Le numerose uscite discografiche ufficiali (con DGMLive e KC Collector's Club) hanno ridotto parecchio la pubblicazione di bootleg nel mondo, ma ne hanno aumentato la specificità, tanto da indurre i compilatori clandestini sempre a provare a confrontarsi con casa madre per la scelta "collezionistica" del materiale da pubblicare.

Quanto presente in questo disco, comunque, in passato era già stato reso ampiamente disponibile in varie occasioni ... ovviamente online.

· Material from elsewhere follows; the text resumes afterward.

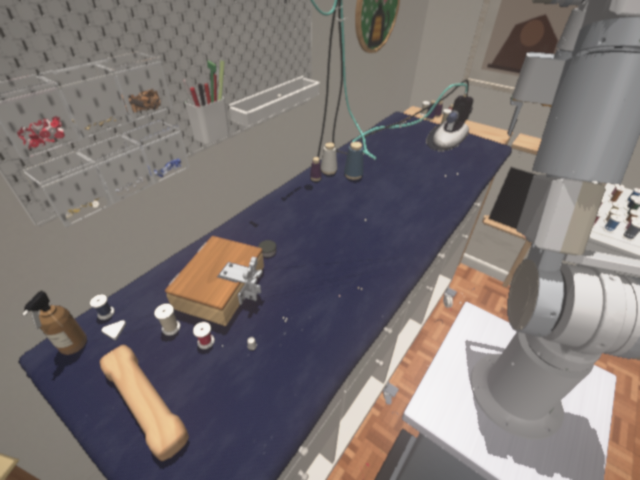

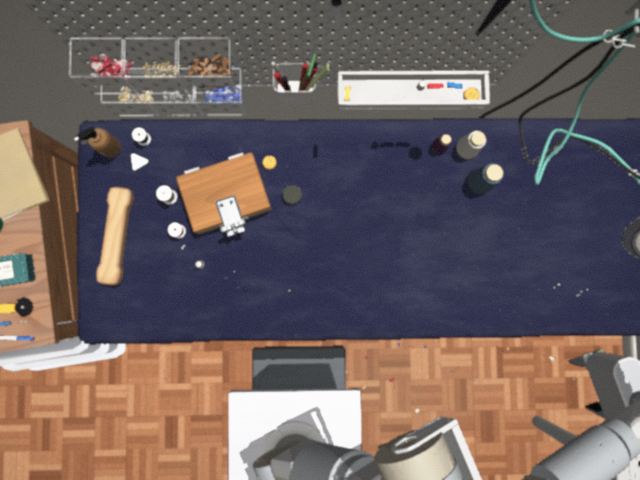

THE RESIDENTS - Commercial album (1980)



In sintesi:
GENIALE!

STEVE REICH - Different trains / Electric counterpoint (1989)



Era molto tempo che non riascoltavo queste due composizioni di REICH, probabilmente le avevo abbondantemente saccheggiate nell'ascolto dell'epoca ed avevo completato l'opera di "acquisizione" personale dopo averle viste eseguire live proprio dal KRONOS QUARTET nel 1994 e da PAT METHENY (non ricordo quando).

Sono due composizioni completamente diverse tra loro pur nella stessa logica minimale musicale iterativa a cui ci ha abitato ormai da anni il compositore americano.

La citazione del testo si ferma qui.